Depuis la création de l’association, nous avons organisé des goûters culturels à l’hôpital Robert Debré, des sorties culturelles pour les mamans au musée du Quai Branly, des clubs de lecture, des journées beauté pour les femmes en situation de précarité…..et nous avons surtout deux projets phares sur lesquels nous nous concentrons : le réseau de parrainage HOPE pour les jeunes collégiens de REP+ www.reseauhope.com ainsi que le salon My Foul’Art qui est dédié au foulard dans toute sa diversité www.myfoulart.com.

Pourquoi My Foul’Art ?

Le foulard est l’indispensable de notre garde robe, on le retrouve sous diverses formes : le fichu, le chèche, le carré, le keffieh, la pashminette, le smock, le paréo, le bandana, le mouchoir du dandy, l’étole,  le snood, les triangles, pour ne citer que ceux-là.

Il peut être porté en coiffe,  jeté autour du cou, sur le sac ou autour de la taille, ou parce qu’il habille avec fantaisie une simple natte…  le foulard réserve milles et une facette et nous voulions mettre en avant le travail artisanal, les couleurs, les imprimés, les attachés, les matières (en wax, en soie, en laine, en fourrure ou en pashmina etc.).

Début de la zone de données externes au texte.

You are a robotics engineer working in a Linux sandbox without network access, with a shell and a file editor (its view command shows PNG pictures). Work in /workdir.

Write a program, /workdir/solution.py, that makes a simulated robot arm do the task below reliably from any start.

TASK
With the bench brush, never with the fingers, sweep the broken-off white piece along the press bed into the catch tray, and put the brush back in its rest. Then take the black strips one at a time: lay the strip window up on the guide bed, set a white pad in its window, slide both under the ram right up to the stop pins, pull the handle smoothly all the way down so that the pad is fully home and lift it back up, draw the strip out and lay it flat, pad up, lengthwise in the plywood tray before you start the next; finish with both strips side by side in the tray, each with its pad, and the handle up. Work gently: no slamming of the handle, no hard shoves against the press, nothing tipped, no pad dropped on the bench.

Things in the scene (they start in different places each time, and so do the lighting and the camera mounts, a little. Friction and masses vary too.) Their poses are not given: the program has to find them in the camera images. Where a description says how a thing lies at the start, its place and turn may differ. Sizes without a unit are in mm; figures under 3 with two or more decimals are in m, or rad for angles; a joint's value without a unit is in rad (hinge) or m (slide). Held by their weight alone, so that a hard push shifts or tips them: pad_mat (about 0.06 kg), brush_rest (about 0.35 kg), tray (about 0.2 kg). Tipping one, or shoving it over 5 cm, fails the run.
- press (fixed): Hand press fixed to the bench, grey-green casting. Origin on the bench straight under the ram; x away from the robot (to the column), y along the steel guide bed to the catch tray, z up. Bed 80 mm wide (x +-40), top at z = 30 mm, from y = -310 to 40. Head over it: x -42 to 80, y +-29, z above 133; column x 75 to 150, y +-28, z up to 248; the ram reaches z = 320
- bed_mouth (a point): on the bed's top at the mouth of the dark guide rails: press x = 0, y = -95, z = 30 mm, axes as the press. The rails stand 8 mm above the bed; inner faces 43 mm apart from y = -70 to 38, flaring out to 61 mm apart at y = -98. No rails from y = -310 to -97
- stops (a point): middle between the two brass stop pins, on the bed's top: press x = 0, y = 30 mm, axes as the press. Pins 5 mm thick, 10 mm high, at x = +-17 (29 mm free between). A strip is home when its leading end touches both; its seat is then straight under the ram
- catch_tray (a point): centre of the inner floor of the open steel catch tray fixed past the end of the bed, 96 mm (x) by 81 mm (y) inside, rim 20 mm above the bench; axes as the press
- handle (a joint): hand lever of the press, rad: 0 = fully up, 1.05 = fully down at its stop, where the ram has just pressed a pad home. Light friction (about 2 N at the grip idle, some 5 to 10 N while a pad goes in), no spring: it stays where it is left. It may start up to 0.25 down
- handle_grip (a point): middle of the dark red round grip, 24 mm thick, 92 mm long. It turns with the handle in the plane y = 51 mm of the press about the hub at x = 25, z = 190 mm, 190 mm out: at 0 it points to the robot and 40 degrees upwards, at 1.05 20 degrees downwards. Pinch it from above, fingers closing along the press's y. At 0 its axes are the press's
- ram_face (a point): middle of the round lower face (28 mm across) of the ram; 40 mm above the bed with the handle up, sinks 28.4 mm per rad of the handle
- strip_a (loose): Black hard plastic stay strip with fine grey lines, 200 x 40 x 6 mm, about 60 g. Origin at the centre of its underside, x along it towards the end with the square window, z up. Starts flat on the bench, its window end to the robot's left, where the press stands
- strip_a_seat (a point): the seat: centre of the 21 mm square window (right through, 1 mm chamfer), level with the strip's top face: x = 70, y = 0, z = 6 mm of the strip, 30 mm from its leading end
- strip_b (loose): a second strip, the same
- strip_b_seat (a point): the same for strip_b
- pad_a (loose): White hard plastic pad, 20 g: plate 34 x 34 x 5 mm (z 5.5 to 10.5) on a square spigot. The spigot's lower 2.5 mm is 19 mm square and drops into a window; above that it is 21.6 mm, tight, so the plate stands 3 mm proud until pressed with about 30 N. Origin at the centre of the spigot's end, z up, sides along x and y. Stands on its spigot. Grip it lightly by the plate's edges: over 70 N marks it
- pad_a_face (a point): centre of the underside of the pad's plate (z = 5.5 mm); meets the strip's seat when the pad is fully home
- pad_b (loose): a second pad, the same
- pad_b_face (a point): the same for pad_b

Nous avons créé My Foul’Art pour présenter le foulard dans tous ses états, pour réunir les différentes cultures et différents styles de vie liés au foulard, de plonger dans l’histoire de la France, de voyager en Europe, en Asie, en Afrique… C’était pour nous l’occasion de partir à la découverte de l’autre, à travers les époques et les continents, pour abaisser les barrières et  rapprocher les gens autour de ce petit accessoire universel, si ordinaire, si commun à tous ! C’est aussi l’occasion de donner une vitrine à tous les artisans du foulard, au même titre que le Salon du cholocat ou le Salon de l’automobile, nous estimons que la créativité des artisans du foulard  mérite d’être illustré.

C’est un évènement  ouvert à tous, hommes, femmes, enfants, il s’agit avant tout d’un lieu intergénérationnel, interculturel, et surtout festif, chaleureux, bon enfant.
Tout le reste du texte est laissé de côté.